Chemtrails: How in the World Are They Spraying?

By T.J. Coles


14 August, 2014.


Chemtrails are chemical trails released in the troposphere and/or stratosphere by unmarked jet aircraft under military control. Most of them are white, some are black. Unlike most condensation trails (contrails), chemtrails are laid in patterns impossible for commercial jets. They appear in all atmospheric conditions at all times of the year—in contrast to persistent contrails—and, like contrails, can linger for hours, hazing blue skies to white.
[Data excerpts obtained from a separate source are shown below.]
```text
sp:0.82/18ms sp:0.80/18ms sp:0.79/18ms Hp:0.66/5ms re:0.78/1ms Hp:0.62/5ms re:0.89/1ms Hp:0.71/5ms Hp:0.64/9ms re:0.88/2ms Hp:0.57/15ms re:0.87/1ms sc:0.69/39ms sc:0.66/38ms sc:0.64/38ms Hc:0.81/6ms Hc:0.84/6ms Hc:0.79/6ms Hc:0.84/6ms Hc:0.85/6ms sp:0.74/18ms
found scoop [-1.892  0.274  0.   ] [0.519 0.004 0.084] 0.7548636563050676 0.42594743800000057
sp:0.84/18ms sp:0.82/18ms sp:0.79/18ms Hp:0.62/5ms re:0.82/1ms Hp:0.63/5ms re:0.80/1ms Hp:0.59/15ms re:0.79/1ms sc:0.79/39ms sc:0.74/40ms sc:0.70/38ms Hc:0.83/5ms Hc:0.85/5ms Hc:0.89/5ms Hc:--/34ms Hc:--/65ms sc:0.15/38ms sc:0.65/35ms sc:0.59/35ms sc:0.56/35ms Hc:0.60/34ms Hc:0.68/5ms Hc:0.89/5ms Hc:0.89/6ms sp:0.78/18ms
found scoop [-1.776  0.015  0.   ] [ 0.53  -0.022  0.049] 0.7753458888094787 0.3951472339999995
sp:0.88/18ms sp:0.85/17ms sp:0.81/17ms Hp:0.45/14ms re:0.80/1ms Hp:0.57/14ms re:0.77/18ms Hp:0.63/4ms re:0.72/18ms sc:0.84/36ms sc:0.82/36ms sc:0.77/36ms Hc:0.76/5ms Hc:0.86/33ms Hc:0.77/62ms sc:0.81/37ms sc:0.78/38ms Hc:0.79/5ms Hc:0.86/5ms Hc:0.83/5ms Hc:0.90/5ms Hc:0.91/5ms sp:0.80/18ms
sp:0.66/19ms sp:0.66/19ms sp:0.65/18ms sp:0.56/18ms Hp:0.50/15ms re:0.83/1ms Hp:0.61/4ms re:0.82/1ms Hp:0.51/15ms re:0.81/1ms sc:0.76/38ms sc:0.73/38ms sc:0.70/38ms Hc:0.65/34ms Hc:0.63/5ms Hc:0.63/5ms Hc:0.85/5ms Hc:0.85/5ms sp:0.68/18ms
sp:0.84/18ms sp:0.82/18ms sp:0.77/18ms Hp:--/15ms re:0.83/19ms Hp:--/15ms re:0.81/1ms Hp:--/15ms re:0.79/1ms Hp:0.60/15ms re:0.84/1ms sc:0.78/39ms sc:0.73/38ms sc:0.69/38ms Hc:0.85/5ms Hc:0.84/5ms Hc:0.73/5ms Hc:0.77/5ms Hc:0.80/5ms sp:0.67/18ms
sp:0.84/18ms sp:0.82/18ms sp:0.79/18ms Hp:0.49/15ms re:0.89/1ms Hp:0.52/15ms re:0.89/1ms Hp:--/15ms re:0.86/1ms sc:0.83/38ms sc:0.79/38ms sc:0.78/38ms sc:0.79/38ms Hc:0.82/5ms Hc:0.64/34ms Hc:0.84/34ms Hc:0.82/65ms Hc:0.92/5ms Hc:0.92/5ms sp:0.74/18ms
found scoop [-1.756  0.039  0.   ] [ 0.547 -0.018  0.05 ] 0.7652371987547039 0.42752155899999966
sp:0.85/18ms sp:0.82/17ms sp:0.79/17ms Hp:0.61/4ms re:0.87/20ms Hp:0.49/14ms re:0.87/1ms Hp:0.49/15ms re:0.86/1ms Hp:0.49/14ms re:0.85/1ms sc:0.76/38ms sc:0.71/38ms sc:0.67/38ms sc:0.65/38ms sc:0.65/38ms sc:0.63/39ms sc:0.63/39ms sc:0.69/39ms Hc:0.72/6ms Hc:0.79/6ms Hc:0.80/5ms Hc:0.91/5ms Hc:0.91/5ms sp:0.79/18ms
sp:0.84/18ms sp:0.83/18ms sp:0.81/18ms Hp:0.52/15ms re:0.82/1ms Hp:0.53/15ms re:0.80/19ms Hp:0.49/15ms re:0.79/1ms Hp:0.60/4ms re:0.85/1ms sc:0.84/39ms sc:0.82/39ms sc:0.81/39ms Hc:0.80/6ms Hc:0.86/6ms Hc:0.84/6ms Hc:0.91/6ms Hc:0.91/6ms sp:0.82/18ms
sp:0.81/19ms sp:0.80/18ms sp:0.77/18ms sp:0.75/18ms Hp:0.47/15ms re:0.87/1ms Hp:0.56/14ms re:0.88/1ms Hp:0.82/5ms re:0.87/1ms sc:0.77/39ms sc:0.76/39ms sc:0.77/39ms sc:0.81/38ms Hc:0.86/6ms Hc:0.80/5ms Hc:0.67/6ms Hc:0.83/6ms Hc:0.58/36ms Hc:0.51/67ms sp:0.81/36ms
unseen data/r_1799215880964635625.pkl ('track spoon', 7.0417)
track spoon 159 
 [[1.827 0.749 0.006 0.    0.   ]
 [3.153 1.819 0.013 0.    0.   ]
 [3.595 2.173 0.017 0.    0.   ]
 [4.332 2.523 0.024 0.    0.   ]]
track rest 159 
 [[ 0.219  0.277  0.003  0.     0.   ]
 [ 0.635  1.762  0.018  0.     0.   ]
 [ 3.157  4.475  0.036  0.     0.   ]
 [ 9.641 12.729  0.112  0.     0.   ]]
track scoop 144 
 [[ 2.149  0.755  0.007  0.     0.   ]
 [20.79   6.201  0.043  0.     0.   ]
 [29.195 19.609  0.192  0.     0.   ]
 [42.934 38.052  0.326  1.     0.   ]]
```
Chemtrails are real. An Air Force Phillips Lab and Materiel Command geophysics acquisition document published in 1996 states:


‘Chemical and other techniques to mitigate deleterious ionization effects on GPS transmission will be tested and evaluated in FY97-99 … Measurements of effluent plumes and chemical clouds by ground-based and airborne Lidar will continue through FY99 … [Department of Defense will] Develop accurate and validated cloud and weather simulation for any world-wide location to support acquisition, training and war-gaming’.1


The date correlate to a US Congress budget allocation to the US Army and Air Force for a programme called ‘owning the weather’, published in 1996. To quote the budget report:


‘USAIC&FH [US Army Intelligence Center and Fort Huachuca] sponsors the Joint Army/Air Force tactical weather concept, which embraces the “Owning the Weather” initiatives of the Army Research Laboratory’s Battlefield Environment Directorate. These TRADOC [US Army Training and Doctrine Command] concepts describe how weather support to the future Army will be provided. They also describe the employment of IMETS [Integrated Meteorology System] with its capability to integrate information from national and indigenous sources to provide a 3-D of weather and environmental effects on and above the battlefield’.2




Erik Meijer, Member of the European Parliament, stated at the European Commission:


‘since 1999, members of the public in Canada and the USA have been complaining about the growing presence in the air of aircraft condensation trails of a new type, which sometimes persist for hours and which spread far more widely than in the past, creating milky veils which are dubbed ‘aerial obscuration’, and that the new type has particularly come to people’s attention because it is so different from the short, pencil-thin white contrails which have been a familiar sight ever since jet engines came into use’.3


The dates (i.e., the late-1990s) correlate to the documented Pentagon programmes.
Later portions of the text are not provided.